ラジエーションハウスに戻ってからも、裕乃の怒りは収まらなかった。そこへやってきた小野寺は、エコー検査をCT検査に替えると言いだす。CT検査のほうが高額、という理由からだった。それを聞いて、裕乃だけでなく、ラジハメンバーも不満を口にした。
ところがそこで、思わぬ事態が起きる。CT装置にX線を発生させるX線管球が切れかかっていたのだ。しかも、このCTは、購入5年目までは故障のリスクが少ないという理由から、安い保証契約に入っていたためX線管球の無料交換はできず、交換には2500万円もの大金が必要になるという。
それを知った小野寺は、新しい契約に切り替わる明日まで管球を持たせろ、と指示する。そんな小野寺に、怒りをぶつける裕乃やたまきたち。すると唯織が口を開いた。患者の体型や必要最低限の撮影範囲を見極めれば、今日1日、X線管球を持たせることができるのではないか、というのだ。
話を聞いていた杏も唯織に同意し、大量の画像が送られてくるシステムの帝光クリニックとは違い、いつも病変が見やすい断面や加工が加えられた画像を送ってくれるラジハメンバーなら可能ではないかと訴えた。その言葉に感じ入り、準備に取り掛かる技師たち。鏑木も、いつもより画像が荒くなることを考慮し、灰島に内緒で、杏の読影を手伝うことにする。
その矢先、緊急の腹部CT検査のオーダーが入った。急性胆嚢炎の疑いがあるという。唯織は、もし胆嚢が壊死していた場合、一刻も早いオペが必要であることから、胆石の検出感度が高いエコー検査の方が良いと提案する。それには、小野寺の技術が必要だった。小野寺は、平面にしか映らない臓器を立体的に映し出すことが出来る、熟練の技を持つ数少ない技師の1人なのだ。
小野寺の検査により、患者の胆嚢は胆石が詰まって一部が壊死していることがわかった。小野寺の検査を見守っていた消化器外科医の品川(登坂淳一)は、ただちにオペの指示を出し…。
ラジエーションハウスの面々は、X線管球を最後まで持たせ、無事その日を乗り切った。そこにやってきた灰島は、急患のCT検査をエコー検査に替えたことや、独断で人間ドッグの導入を断ったことを知って小野寺を責めた。
そこでようやく、小野寺がラジハメンバーを守ろうとしていたことを知る一同。小野寺は、検査するだけでなく、患者に合わせて正確な画像を作りだすラジエーションハウスの意義を訴え、用意していた退職願を灰島に差し出した。
それを受け取って去ろうとする灰島に、ラジハメンバーは経費削減に努めることを約束する。だが灰島は、それでも技師1人を雇う資金を捻出できるとは思わない、と言って受け付けない。そこに現れた鏑木は、急性胆嚢炎の患者が無事治療を終えたことを皆に伝えると、本来なら2億円はするCTで撮った画像がなければ手術適応だと判断できなかった、と続けた。
つまり、小野寺の腕には2億円に価する価値があるというのだ。「そんな人材を失えば、当院は莫大な損失を被ることになるでしょうね」。鏑木の言葉に何も言い返せなかった灰島は、受け取った退職願を乱暴に捨てて去っていく。

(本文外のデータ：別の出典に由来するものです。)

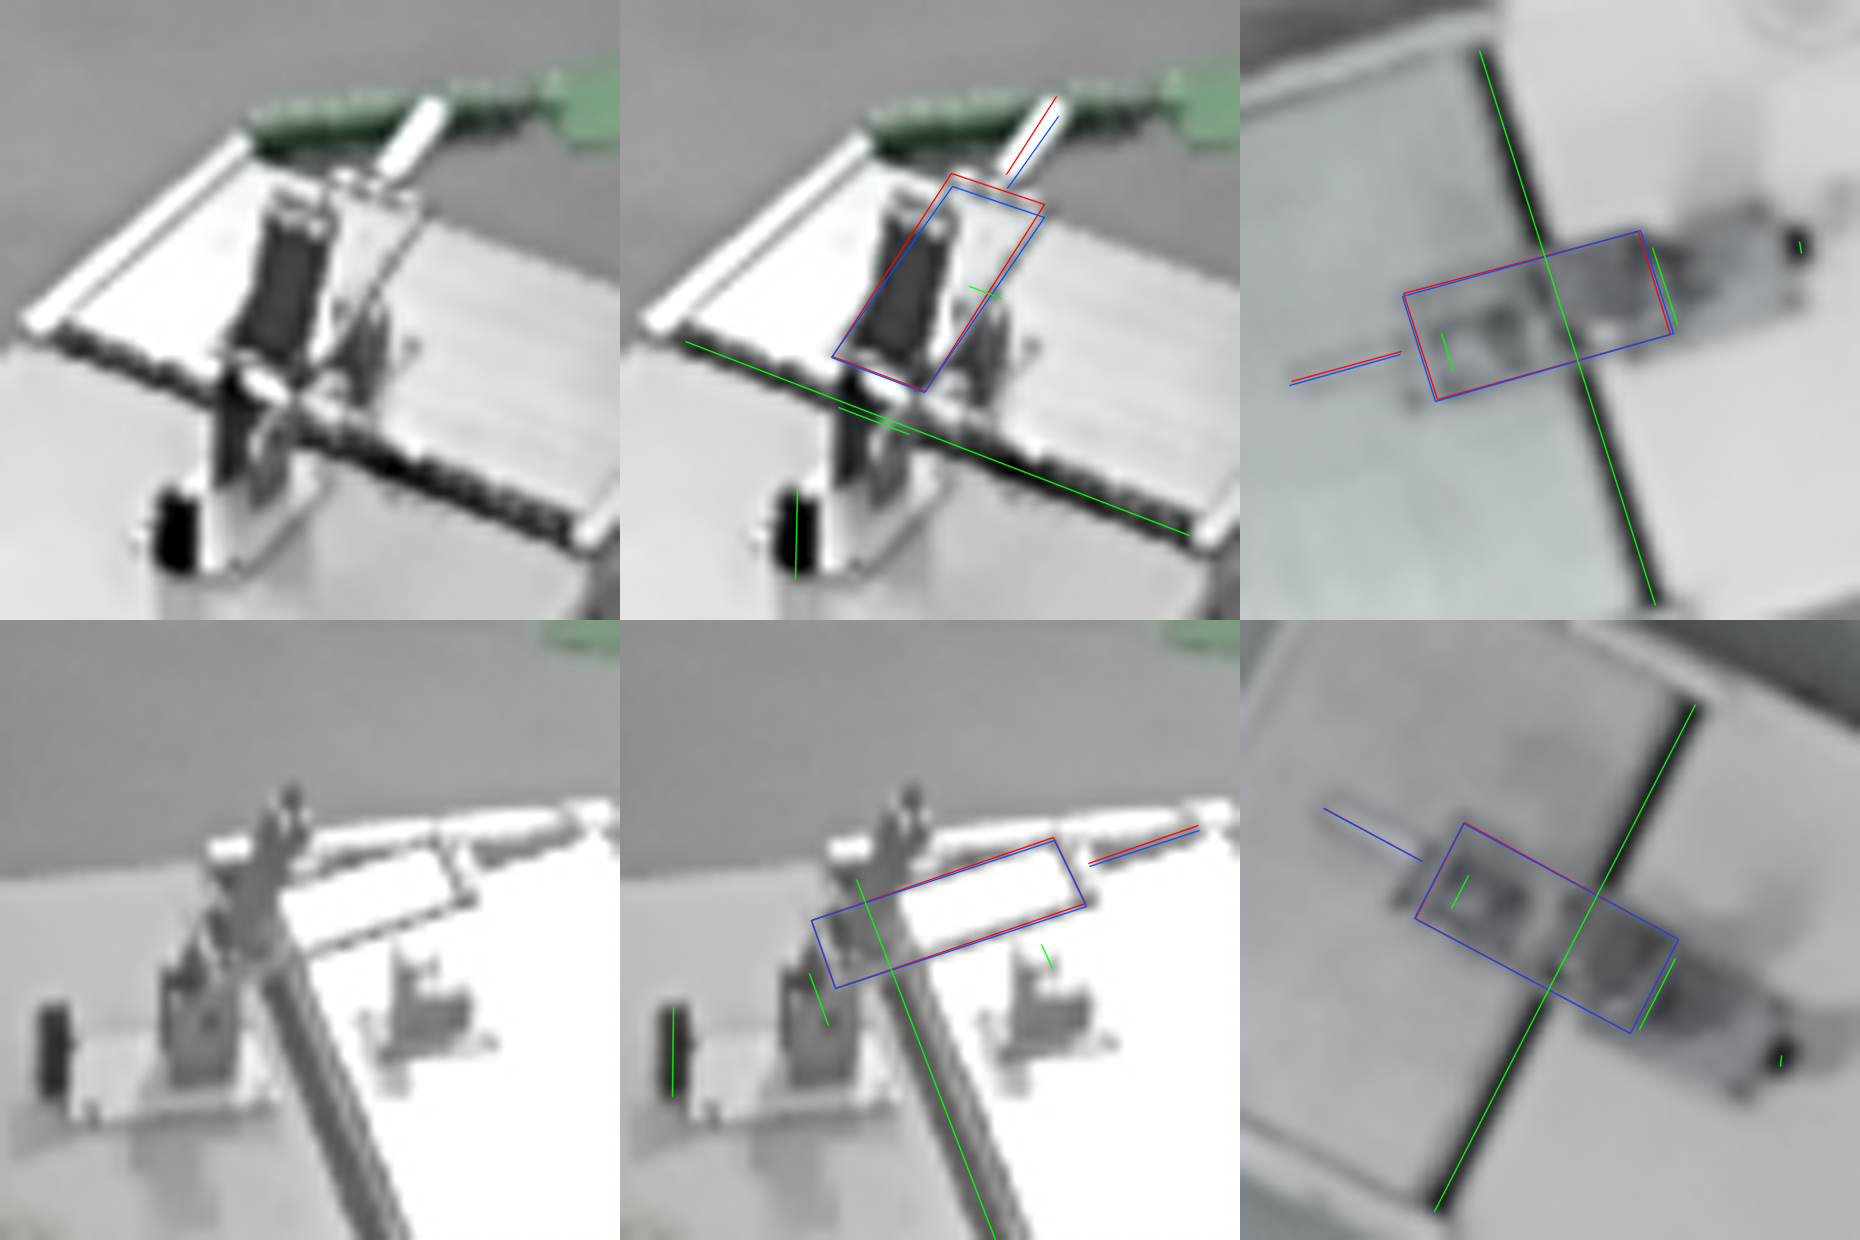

あくる日、裕乃たちが出勤すると、壊れていた冷蔵庫が直っていた。CTのX線管球を交換しにきたメーカーの元村(上島竜兵)が、事情を知って冷蔵庫も修理してくれたのだ。自費で冷蔵庫を買おうとして競馬に5万円もつぎ込んでいた小野寺は、ハズレ馬券を捨てると、「やっぱり金じゃねえよな」とつぶやいた。するとそこに、息子からのメッセージが届く。だがそれは、生活費の振り込みを催促する内容で…。